The Roundup -

Tester Chief Of Staff Visits Sidney Sugars

 

August 15, 2018 | View PDF

Sidney Sugars General Manager, David Garland, speaks with Senator Jon Tester sent his Chief of Staff, Aaron Murphy.

Senator Jon Tester sent his Chief of Staff, Aaron Murphy, to Sidney on August 9 for a brief meeting and tour of the Sidney Sugar Plant. Murphy was received by Sidney Sugars General Manager, David Garland, and other employees of the factory who expressed their sentiments of thanks to Senator Tester and spoke of their concerns regarding the sugar industry.

While gathered for the brief discussion at the plant, Murphy began by explaining, "I don't know the process very well. I know the smell in the air. I know it's Fall when I smell that stuff. I grew up in Cody, Wyoming, where there's a [sugar] plant. I know the industry, but don't know the process."

Tester, according to Murphy, knows agriculture well. Murphy explained that Tester's work in the United States Senate was conflicting with his work back on his Montana farm.

Murphy said, "Ordinarily, August is a recess month, but Senator McConnell said we had to come back, which is good because there's lots of work to do. But it does mean that we truncate his harvest time to work on the farm. And when I say, 'he's the farmer,' if you know Jon, he doesn't hire it out."

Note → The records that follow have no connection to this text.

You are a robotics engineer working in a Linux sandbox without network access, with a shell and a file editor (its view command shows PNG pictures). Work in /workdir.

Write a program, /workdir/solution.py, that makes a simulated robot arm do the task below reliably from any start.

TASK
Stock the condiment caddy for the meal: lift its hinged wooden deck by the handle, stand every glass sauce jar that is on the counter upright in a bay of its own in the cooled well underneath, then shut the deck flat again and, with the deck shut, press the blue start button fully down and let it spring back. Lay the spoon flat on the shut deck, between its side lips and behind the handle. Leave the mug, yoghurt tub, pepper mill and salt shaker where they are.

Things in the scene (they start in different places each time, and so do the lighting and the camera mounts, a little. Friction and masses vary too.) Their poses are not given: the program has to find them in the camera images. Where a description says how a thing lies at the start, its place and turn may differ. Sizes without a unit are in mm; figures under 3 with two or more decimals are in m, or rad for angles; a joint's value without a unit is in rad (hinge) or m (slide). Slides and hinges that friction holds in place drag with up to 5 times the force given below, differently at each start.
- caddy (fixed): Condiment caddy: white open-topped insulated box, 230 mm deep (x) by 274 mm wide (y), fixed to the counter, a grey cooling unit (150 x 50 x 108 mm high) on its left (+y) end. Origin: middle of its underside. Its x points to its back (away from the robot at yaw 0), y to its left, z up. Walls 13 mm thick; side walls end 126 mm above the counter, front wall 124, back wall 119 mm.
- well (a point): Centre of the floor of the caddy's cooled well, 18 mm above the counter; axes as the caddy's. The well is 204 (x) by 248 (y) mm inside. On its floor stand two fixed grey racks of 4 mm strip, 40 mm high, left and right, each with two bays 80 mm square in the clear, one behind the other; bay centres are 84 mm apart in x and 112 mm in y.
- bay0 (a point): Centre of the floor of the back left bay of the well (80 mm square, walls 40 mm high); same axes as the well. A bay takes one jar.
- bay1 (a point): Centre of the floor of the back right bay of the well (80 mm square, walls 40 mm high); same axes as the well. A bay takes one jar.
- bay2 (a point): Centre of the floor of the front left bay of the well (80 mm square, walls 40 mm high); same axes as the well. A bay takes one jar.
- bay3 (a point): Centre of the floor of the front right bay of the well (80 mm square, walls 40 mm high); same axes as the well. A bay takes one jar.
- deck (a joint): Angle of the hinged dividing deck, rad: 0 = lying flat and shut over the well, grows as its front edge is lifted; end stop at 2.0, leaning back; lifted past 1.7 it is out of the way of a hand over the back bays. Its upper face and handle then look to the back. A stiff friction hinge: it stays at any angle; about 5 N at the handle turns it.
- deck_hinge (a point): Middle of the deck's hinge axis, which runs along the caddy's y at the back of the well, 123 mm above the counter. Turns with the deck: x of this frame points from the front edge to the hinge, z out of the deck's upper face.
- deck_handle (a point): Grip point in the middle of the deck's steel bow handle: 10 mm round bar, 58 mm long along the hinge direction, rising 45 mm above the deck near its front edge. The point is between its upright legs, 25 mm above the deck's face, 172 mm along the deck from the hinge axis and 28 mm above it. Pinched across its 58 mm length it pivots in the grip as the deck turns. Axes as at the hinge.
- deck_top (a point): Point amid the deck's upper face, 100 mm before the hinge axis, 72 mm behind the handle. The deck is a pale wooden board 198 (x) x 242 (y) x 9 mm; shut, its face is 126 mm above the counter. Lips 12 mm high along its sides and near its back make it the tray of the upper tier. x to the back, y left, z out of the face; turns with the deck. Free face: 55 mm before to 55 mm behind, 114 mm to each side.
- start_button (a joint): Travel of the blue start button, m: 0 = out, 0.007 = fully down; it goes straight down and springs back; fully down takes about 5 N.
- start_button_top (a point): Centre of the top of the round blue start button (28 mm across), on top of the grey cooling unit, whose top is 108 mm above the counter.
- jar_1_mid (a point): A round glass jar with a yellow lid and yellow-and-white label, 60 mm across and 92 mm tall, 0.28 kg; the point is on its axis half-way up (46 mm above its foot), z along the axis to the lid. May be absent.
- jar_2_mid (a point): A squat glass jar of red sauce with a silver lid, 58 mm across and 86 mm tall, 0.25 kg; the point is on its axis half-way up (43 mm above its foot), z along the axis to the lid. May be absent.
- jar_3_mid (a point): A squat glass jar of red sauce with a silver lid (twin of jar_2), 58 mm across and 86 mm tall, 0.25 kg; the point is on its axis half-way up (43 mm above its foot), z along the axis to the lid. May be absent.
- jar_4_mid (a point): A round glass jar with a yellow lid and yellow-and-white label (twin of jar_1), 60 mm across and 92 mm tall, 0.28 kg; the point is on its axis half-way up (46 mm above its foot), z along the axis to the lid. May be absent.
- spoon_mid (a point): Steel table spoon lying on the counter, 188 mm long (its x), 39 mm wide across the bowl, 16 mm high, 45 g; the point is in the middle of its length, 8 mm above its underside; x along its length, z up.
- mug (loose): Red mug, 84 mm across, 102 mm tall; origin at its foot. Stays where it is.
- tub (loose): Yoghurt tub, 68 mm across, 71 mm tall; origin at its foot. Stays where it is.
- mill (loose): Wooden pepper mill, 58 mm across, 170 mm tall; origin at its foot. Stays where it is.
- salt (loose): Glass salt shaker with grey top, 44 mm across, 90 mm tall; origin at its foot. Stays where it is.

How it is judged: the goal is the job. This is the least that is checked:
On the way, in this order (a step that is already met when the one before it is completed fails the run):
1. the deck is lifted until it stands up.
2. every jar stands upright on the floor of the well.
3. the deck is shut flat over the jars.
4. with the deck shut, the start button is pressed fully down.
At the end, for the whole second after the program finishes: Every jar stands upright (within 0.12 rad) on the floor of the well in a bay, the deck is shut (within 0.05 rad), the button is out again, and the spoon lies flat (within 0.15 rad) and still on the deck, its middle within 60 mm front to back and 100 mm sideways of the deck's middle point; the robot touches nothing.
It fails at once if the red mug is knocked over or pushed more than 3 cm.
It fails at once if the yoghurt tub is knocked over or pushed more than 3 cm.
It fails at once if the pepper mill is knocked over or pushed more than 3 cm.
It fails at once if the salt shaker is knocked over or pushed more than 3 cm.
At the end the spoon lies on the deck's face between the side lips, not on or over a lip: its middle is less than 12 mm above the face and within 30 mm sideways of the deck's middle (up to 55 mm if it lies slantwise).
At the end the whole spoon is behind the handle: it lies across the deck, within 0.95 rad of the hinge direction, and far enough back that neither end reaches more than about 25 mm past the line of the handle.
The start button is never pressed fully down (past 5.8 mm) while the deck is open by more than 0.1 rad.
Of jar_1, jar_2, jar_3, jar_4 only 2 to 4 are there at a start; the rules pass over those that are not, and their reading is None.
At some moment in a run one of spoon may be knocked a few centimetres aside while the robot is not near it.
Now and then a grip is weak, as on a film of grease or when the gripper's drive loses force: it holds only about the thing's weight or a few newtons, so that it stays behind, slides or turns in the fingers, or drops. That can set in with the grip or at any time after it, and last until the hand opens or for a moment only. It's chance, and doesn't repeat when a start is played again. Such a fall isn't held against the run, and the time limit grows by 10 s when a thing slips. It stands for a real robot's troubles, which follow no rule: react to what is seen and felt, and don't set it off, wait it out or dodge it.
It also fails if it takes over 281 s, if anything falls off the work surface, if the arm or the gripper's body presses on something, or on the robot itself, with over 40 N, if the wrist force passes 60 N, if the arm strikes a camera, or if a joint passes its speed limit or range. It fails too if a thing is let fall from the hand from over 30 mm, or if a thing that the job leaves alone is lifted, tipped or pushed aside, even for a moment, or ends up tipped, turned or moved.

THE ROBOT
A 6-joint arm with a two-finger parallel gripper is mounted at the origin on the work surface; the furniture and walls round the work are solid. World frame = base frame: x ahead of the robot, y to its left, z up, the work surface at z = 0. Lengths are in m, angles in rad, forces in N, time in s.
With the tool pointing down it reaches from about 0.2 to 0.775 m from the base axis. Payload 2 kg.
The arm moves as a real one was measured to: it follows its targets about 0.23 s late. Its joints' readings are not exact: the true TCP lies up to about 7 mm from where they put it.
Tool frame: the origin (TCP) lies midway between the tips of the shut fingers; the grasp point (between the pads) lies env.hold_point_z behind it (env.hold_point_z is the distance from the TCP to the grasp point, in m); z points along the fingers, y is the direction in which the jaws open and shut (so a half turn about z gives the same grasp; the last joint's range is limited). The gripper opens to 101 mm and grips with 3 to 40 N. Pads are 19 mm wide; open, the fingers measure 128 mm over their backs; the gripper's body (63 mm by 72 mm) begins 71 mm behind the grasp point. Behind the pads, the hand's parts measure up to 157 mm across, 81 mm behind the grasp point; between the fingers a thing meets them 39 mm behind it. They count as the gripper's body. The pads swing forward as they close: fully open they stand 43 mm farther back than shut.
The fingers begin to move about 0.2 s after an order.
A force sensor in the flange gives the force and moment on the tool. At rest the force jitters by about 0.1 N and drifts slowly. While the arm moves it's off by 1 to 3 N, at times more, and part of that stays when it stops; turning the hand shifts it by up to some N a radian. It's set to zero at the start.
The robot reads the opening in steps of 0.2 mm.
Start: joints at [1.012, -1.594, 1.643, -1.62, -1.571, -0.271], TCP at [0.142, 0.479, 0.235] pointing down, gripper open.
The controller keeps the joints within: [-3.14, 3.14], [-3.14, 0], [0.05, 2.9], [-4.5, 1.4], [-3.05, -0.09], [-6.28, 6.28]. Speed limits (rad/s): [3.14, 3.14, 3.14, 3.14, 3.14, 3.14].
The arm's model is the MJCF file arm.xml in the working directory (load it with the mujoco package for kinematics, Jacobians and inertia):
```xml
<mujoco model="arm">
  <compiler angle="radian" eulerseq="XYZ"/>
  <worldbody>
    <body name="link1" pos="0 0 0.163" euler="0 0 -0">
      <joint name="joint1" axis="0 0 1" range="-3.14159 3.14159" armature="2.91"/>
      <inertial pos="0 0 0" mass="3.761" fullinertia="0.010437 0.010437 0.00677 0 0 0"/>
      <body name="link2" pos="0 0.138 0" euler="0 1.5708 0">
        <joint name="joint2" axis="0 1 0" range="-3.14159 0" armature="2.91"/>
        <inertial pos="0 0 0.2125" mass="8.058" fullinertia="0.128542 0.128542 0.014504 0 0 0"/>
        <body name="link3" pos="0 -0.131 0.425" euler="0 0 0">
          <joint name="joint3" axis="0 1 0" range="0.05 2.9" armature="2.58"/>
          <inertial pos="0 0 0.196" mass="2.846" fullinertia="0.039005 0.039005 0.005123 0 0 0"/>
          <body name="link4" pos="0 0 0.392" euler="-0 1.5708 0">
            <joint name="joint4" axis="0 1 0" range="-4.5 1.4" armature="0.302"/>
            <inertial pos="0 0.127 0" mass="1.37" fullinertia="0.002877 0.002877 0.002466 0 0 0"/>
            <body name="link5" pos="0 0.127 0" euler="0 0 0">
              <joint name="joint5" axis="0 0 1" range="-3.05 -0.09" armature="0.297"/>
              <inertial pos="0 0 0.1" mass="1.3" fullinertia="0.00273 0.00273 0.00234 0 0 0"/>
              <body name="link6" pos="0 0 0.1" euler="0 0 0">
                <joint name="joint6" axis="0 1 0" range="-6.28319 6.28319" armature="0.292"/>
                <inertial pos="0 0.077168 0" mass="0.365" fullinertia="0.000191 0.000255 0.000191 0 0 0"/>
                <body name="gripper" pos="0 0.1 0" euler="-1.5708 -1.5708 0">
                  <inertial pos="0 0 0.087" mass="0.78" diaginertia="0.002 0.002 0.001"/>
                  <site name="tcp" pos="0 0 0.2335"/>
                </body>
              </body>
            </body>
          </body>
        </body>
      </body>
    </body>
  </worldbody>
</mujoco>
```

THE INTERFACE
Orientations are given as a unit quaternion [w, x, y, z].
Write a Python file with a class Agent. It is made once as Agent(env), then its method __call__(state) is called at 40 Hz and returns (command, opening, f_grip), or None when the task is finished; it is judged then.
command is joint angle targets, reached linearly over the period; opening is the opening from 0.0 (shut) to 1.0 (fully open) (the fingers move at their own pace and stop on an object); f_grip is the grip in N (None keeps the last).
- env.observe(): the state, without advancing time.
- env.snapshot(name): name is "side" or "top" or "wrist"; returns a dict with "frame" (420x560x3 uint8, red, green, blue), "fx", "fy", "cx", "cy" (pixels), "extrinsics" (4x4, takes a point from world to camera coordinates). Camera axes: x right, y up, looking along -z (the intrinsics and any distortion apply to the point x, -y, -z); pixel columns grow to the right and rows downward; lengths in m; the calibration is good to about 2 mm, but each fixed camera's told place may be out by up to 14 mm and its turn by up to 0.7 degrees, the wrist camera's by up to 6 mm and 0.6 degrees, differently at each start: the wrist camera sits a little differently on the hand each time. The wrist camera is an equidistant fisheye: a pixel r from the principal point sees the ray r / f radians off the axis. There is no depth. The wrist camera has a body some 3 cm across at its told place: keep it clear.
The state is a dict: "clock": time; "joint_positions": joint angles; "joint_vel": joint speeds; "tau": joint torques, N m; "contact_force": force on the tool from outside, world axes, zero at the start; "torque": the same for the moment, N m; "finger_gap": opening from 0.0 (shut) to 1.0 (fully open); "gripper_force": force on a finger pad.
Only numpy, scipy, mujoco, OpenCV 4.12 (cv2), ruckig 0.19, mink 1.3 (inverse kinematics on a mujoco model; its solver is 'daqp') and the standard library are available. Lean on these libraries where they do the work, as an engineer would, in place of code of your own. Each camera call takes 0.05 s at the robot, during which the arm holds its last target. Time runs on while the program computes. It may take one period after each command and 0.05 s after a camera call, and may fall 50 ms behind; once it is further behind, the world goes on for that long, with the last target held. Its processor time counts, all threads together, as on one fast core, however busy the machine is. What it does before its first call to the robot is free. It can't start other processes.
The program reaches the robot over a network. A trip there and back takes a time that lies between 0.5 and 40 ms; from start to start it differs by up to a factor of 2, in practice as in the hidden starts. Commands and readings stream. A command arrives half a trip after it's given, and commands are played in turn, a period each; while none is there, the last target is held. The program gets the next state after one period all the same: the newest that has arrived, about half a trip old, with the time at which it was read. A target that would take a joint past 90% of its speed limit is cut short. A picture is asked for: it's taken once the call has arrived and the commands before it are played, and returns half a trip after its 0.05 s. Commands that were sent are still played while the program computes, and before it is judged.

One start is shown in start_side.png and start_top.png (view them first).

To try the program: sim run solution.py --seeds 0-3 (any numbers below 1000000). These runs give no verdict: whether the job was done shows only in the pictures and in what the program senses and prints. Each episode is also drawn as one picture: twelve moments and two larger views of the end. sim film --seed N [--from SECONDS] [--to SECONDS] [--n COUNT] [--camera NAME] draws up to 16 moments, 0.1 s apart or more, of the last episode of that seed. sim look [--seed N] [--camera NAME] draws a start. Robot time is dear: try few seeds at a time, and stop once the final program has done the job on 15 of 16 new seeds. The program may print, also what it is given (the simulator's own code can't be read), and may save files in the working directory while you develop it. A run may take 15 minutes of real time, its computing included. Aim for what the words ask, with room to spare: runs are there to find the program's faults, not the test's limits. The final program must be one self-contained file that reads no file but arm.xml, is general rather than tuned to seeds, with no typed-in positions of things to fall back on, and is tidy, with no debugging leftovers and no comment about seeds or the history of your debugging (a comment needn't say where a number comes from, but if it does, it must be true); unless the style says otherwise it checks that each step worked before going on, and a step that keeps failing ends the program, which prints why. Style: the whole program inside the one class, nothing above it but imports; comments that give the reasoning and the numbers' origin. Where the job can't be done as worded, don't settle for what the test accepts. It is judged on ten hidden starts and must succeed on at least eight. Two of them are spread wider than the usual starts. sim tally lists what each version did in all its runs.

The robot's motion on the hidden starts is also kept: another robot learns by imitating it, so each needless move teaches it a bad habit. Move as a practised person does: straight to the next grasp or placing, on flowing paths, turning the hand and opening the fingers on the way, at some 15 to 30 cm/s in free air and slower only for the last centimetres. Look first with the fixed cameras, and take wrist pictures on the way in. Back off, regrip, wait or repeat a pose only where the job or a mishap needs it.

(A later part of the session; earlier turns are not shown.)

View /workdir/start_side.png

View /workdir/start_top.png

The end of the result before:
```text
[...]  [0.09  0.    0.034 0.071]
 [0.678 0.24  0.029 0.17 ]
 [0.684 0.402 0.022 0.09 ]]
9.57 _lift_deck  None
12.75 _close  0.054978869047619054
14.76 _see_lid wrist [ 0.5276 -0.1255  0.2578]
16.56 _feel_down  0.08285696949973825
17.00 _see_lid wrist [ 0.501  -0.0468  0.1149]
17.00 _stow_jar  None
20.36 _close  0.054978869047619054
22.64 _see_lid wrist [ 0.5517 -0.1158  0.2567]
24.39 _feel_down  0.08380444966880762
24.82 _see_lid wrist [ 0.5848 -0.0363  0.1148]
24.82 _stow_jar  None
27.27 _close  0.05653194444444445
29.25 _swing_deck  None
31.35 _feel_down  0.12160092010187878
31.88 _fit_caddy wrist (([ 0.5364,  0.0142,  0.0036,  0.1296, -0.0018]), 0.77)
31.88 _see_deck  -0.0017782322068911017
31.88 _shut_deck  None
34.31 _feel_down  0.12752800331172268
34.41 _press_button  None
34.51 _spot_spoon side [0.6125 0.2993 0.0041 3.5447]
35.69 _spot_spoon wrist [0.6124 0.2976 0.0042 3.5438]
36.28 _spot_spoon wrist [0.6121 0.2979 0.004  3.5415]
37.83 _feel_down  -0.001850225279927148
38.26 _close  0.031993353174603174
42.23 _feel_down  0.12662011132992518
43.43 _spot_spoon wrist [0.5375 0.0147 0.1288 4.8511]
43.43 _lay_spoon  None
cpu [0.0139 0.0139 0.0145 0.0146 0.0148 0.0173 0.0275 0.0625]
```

Murphy also had some criticism for President Trump. When asked what Tester's position was on the issues related to Trump's trade policy, he responded, "[Tester] is quite concerned about it. One of the things he's trying to do, as a bi-partisan effort, is to say the President shouldn't have unilateral authority to do this. There should be oversight by Congress."

"On July 5," Murphy continued, "he had a round-table to hear about it in Billings and to hear from the agricultural sector and we heard quite loudly about the impacts of the trade war on the agriculture sector, and on building and all the affiliated issues with it. The director of the library in Missoula wrote in to say they just fined a 30 million dollar library construction and the cost of rebar alone went up 700 thousand just because of the uncertainty caused by the trade war. This is an expense that's handed right down to the local taxpayer and people in Missoula will have to pay for it."

"This is really affecting the state, as you know. We're hearing from all sectors, cattle producers and others," Murphy said.

The Sidney Sugar executives explained to Murphy the issues relating to the current market, which included the size of the current grain crop and the need to empty bins. This requires dumping grain in the market, increasing supply and decreasing its value, which puts a strain on those in the industry. Durum (a variety of wheat that is locally grown), in particular, has been a problem, which is increased by competition with Canada. There was some confidence expressed in President Trump regarding his competency at negotiating trade deals.

"If trade deals are going to be renegotiated," Murphy retorted, "they need to be renegotiated to work. They need to be good and strong for Montana, but agreements don't need to be pulled out of if it is going to cause this instability."